Some would probably argue that more information is not the same as better information . . . but c’mon. Whatever way you slice it, even ordinary investors today have access to more, better and faster information on a broader swath of the US stock market than even the mutual fund star manager of the 1980s could command.
Just to take one example, with only a few seconds of googling FTAV could find tons of information on Impinj — a small biotech Russell 2000 company with a market cap of just $3.3bn* — including every conceivable financial metric, short interest, insider sales, analyst estimates, market technicals, broader industry analysis, and even some classic r/WallStreetBets “due diligence”.
Sure, some of this just results in noise. But on the whole it is very likely that the kind of corporate gems that were overlooked and underinvested back in the 1980s are now widely known and analysable.
Lastly, while stock market liquidity drops off sharply under the S&P 500, even the smaller, sketchier corners of small caps are still far more tradable than before.
The main reason why the Russell 2000 is reconstituted annually rather than quarterly is precisely because small-cap trading costs used to be so high. Nowadays, that isn’t really a huge problem. For example, the bid-ask spread on Impinj is roughly half a buck. That’s obviously worse than the minuscule bid-ask spread on Apple or Microsoft, but better than the runt of the Russell 2000 would have had 10-20 years ago.
As a result of these shifts — more transparency and better liquidity — at least some of the small-cap magic has probably permanently disappeared.
So what now?
Last November, Jeffrey Burton of Furey Research penned a deliberately provocative report titled “The Death of (Small Cap) Equities”, inspired by an infamous 1979 Businessweek cover story on The Death of Equities — which presaged one of the longest and strongest bull markets in history.
Despite being a small-cap specialist, Burton conceded that their quality had indeed suffered a “pernicious decline”, detailing the weakening in profits, revenues, balance sheet strength and returns on invested capital caused by what he called the “venture-isation” of the Russell 2000.
In the 1990s, small caps routinely delivered returns on invested capital in the teens and even as interest rates declined to 1% in the early 2000s, small company investors could expect low double digit returns from the index. Those days, like my 32-inch waste, are sadly long in the rear-view mirror. Today, the index ROIC is struggling to hang on in the 3-4% range.

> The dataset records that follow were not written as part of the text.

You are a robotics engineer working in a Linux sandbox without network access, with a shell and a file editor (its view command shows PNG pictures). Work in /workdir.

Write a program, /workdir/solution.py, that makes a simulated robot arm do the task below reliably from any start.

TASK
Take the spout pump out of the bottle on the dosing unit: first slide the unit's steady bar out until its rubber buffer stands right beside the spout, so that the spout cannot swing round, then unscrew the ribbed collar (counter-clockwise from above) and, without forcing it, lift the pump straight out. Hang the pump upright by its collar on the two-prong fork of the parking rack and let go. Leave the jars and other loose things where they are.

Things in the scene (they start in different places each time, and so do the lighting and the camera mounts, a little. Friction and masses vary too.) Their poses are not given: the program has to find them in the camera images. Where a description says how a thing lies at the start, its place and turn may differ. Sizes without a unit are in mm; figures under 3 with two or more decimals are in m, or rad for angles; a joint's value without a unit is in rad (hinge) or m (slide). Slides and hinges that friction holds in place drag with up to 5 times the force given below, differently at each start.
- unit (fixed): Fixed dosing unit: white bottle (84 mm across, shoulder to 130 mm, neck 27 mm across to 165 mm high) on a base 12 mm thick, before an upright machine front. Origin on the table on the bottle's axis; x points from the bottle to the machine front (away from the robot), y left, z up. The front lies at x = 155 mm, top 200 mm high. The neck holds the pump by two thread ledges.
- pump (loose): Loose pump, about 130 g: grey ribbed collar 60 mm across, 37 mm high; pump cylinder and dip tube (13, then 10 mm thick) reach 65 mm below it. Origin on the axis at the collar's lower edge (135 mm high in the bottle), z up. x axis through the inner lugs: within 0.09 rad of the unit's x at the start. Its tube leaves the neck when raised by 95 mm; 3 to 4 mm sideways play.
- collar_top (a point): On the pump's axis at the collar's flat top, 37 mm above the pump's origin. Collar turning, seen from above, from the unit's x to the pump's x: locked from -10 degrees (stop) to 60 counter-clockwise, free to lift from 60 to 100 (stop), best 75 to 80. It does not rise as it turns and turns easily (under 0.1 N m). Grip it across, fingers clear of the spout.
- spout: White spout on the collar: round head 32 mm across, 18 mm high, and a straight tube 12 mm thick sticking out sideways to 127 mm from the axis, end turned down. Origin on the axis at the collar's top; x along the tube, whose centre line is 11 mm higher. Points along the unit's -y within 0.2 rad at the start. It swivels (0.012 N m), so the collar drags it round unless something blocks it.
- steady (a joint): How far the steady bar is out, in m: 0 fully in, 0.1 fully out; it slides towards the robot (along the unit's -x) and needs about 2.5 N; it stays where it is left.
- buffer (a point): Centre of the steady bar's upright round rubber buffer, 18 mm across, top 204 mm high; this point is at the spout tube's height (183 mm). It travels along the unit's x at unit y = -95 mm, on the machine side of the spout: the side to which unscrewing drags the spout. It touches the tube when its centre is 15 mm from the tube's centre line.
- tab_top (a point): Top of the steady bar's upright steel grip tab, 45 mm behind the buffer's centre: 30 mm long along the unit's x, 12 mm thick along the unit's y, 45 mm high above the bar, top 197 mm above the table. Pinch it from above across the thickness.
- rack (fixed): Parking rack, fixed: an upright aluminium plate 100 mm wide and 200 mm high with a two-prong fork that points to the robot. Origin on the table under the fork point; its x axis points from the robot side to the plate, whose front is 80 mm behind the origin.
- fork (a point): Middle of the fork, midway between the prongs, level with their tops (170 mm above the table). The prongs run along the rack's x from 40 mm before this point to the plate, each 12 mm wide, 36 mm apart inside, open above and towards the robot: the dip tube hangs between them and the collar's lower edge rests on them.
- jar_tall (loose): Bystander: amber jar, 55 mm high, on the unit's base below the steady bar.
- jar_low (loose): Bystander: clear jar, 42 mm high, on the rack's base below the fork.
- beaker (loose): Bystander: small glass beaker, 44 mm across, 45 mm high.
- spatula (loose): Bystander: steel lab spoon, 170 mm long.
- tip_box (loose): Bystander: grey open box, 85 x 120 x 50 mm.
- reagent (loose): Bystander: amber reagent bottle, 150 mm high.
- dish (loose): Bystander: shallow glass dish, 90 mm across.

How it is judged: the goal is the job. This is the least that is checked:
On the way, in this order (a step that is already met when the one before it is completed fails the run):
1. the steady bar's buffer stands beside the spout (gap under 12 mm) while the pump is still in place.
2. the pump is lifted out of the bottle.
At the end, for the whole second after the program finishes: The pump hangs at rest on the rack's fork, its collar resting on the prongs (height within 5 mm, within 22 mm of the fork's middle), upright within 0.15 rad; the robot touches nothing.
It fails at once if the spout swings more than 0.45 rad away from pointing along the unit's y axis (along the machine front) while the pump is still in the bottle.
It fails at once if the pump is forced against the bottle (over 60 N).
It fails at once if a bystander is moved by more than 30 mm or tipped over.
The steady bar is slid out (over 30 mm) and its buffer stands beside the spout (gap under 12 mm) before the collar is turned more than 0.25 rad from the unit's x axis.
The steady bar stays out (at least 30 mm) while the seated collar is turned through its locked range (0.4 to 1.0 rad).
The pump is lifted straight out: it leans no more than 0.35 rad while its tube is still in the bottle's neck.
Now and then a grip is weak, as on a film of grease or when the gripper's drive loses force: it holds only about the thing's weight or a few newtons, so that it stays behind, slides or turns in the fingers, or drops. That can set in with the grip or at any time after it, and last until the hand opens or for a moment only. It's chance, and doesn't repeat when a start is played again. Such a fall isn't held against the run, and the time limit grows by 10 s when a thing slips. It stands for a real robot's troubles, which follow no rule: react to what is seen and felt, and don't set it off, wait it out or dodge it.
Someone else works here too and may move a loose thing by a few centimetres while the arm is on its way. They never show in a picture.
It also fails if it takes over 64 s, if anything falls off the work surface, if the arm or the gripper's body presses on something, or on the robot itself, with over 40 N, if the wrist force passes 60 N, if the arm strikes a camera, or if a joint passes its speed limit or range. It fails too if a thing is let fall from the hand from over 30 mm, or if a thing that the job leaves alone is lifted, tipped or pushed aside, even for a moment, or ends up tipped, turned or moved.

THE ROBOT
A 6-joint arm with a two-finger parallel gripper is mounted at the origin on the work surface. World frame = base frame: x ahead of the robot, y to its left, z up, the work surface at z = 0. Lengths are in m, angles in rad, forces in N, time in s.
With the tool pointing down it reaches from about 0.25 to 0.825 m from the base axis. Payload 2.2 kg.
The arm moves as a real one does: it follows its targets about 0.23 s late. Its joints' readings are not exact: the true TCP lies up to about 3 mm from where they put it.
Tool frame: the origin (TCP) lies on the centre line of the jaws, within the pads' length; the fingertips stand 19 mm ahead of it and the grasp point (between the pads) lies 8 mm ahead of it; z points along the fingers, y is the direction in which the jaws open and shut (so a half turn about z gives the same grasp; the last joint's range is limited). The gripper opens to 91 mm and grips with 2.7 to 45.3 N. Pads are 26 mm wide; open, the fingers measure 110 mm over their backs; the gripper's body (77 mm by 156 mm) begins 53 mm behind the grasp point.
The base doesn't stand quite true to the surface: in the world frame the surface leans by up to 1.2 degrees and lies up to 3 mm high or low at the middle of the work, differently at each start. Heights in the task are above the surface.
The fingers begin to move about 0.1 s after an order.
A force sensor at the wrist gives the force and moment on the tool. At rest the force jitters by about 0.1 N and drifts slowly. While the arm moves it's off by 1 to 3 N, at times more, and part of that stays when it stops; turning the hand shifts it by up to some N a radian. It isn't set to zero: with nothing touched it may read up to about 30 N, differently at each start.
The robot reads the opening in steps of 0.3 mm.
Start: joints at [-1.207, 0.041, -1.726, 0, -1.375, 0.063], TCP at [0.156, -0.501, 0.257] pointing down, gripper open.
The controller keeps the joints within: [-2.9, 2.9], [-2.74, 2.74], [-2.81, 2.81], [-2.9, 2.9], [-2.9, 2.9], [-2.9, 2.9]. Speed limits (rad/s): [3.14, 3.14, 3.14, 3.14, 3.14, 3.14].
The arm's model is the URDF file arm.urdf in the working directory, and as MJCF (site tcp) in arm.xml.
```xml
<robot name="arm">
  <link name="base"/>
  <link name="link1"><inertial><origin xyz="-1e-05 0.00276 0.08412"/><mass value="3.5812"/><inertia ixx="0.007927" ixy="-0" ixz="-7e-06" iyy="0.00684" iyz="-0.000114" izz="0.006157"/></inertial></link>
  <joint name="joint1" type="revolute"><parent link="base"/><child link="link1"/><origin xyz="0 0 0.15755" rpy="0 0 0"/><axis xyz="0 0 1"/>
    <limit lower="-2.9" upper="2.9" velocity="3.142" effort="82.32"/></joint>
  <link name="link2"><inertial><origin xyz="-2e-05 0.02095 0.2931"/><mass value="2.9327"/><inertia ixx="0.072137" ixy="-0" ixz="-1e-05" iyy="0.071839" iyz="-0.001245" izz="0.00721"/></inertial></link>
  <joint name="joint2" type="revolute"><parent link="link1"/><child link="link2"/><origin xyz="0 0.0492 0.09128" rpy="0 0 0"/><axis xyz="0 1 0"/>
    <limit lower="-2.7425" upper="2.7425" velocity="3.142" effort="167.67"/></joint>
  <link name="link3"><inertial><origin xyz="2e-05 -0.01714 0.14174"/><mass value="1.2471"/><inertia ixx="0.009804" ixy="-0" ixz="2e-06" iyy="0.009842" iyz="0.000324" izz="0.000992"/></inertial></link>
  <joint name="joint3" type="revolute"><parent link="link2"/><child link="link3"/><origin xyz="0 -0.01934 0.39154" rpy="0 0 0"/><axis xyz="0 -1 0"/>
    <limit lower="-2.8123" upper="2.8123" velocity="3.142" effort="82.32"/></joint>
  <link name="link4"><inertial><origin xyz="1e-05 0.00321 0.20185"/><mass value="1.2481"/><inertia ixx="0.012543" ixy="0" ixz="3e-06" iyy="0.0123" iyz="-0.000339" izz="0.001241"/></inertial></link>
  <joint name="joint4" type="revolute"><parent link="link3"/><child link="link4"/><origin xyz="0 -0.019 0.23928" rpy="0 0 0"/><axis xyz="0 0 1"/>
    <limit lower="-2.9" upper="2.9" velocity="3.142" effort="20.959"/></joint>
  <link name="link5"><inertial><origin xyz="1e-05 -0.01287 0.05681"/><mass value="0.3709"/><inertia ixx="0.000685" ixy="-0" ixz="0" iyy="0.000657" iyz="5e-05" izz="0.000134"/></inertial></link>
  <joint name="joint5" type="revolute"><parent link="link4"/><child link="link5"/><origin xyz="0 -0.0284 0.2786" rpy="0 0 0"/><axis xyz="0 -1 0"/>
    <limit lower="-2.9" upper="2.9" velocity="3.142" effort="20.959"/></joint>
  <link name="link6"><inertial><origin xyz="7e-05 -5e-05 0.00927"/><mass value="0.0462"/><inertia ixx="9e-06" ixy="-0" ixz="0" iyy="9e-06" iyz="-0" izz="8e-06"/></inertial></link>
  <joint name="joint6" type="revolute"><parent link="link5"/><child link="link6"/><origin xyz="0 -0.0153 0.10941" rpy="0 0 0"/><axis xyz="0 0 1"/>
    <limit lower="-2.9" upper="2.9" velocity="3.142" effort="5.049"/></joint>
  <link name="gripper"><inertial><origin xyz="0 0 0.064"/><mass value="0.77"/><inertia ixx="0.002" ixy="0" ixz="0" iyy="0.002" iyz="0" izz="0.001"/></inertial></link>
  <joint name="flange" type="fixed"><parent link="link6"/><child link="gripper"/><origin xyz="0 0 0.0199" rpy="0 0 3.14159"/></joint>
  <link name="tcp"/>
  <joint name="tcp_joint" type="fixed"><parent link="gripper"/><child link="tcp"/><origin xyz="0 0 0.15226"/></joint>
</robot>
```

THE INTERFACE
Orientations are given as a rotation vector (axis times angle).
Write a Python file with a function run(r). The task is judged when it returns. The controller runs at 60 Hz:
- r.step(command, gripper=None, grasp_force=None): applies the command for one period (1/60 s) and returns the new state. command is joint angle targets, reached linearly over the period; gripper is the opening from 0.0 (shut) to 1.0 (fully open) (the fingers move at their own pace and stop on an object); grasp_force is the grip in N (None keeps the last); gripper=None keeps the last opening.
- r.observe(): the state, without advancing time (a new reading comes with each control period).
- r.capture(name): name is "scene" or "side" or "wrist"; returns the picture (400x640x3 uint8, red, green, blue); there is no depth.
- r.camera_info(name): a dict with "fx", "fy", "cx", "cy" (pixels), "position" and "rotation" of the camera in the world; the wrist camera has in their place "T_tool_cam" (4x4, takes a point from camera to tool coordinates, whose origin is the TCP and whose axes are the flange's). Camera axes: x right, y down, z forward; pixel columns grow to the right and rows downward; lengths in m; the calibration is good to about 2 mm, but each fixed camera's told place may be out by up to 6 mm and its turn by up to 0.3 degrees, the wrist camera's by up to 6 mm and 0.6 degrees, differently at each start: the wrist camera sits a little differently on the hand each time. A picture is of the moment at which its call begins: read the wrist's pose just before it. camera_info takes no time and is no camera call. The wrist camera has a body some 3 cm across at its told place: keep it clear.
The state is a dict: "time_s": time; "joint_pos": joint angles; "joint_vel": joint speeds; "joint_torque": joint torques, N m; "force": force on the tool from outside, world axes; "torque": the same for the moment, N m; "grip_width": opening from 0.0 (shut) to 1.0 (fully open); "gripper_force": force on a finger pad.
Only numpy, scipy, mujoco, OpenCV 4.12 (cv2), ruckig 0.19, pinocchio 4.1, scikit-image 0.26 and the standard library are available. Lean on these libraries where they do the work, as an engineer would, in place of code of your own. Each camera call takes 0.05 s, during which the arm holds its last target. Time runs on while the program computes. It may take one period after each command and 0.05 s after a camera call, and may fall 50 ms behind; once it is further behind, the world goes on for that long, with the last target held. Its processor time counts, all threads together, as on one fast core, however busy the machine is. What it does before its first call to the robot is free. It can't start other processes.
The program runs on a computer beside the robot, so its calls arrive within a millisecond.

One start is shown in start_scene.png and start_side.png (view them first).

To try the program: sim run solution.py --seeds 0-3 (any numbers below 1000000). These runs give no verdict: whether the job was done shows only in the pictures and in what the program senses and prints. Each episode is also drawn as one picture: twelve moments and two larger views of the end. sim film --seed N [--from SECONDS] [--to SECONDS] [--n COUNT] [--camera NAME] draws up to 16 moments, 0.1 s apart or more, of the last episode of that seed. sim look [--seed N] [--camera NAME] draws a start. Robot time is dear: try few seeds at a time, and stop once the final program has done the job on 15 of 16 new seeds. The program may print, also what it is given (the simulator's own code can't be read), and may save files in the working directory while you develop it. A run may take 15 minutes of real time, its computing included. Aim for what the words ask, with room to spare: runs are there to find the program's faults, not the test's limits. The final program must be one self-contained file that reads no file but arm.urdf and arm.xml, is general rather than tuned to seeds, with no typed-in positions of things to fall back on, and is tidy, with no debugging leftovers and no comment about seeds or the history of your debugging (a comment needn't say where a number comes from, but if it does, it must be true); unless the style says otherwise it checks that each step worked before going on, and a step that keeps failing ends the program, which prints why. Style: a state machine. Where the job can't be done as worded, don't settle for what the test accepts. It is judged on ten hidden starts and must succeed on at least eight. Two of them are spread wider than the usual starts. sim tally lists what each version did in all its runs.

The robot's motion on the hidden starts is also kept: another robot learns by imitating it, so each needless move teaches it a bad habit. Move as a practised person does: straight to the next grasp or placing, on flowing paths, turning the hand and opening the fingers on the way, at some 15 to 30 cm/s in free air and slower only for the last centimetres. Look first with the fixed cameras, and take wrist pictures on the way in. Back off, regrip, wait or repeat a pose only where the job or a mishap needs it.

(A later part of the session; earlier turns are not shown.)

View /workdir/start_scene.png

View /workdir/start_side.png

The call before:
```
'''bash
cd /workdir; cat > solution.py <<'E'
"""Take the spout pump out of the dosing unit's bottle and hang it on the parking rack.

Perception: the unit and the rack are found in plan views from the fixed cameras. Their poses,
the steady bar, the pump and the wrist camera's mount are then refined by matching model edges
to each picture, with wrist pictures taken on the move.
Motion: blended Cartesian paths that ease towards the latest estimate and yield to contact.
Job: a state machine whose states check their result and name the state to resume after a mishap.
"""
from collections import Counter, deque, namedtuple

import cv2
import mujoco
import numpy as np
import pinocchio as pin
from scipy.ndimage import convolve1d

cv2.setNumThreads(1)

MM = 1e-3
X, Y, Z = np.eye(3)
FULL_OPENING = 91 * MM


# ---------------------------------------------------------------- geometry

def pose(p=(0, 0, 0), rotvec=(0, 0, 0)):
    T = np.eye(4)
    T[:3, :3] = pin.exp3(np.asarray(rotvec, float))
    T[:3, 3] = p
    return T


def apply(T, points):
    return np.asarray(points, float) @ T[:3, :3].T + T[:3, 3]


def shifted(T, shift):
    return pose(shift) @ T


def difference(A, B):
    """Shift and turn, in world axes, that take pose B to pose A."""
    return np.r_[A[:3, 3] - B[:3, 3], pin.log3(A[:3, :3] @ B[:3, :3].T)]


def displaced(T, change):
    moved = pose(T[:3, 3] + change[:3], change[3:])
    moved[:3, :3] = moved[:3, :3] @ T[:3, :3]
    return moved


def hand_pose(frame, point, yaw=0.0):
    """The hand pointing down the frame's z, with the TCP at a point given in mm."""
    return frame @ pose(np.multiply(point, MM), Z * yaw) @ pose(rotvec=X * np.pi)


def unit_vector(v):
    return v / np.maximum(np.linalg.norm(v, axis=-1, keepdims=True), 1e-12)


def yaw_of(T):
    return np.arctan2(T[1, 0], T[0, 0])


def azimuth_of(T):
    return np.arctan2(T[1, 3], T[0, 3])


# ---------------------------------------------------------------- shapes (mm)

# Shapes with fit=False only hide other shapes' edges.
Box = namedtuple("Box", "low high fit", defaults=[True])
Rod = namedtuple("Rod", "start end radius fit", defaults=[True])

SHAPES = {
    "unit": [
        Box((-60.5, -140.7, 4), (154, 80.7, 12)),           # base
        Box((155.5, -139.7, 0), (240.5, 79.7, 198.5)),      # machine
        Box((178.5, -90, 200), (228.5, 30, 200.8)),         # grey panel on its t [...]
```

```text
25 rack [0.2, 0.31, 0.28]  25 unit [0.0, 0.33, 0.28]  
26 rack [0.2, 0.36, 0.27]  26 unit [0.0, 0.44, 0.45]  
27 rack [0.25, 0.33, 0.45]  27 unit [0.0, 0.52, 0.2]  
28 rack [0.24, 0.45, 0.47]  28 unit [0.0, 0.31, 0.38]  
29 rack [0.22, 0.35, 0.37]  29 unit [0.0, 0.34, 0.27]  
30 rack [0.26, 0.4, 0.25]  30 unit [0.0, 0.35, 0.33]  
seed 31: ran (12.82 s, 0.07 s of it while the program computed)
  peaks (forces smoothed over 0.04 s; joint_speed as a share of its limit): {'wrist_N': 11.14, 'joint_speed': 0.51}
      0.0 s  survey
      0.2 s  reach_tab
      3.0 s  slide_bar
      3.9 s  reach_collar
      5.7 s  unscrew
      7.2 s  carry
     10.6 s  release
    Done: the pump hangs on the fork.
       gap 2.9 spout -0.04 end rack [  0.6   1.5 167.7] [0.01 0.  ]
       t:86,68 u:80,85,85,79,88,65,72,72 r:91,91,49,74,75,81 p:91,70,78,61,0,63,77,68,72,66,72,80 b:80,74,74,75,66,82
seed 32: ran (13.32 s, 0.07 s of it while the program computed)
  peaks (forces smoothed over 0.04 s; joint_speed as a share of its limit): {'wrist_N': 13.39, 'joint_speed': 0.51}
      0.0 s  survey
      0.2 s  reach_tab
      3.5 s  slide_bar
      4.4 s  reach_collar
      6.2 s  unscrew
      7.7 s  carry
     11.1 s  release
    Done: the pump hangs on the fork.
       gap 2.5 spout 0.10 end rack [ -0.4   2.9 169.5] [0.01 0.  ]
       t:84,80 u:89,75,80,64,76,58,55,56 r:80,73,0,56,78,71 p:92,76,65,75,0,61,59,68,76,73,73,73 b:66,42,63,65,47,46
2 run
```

But Burton says one of his main motivations was to see if he “could channel all the negative energy around small cap into a single essay and in so doing perhaps mark the sentiment bottom for the asset class”. In other words, by writing “the death of small-caps” he could help inspire a comeback.
And lo, there have subsequently been some signs of a recovery. Indeed, since the Furey report was published, the Russell 2000 has narrowly beaten the S&P 500.
And there are plenty of analysts who think small caps are the place to be right now, mostly because valuations are modest relative to both recent and ancient history.
At a price-to-book ratio of just 2, the Russell 2000 is currently cheaper than the 10-year average of 2.2, and the 40-year average of 2.1, Goldman Sachs notes. In contrast, the S&P 500’s price-to-book ratio is close to the record 5 times it touched in 2021 and 2000 (the Nasdaq’s P/B ratio is close to 7.5 times). Given their greater sensitivity to economic growth, Goldman reckons US small caps will return about 15 per cent over the next 12 months.
However, just because something is cheap doesn’t mean it can’t stay cheap, or get even cheaper. And even if a cyclical bounce materialises, it obviously doesn’t mean all is well again in smallcapland. If this is fundamentally a quality problem, the quality of the Russell 2000 has to improve before its performance does.
* Sorry, fixed to reflect the fact that Impinj isn’t the smallest Russell 2000 company, and updated the market cap.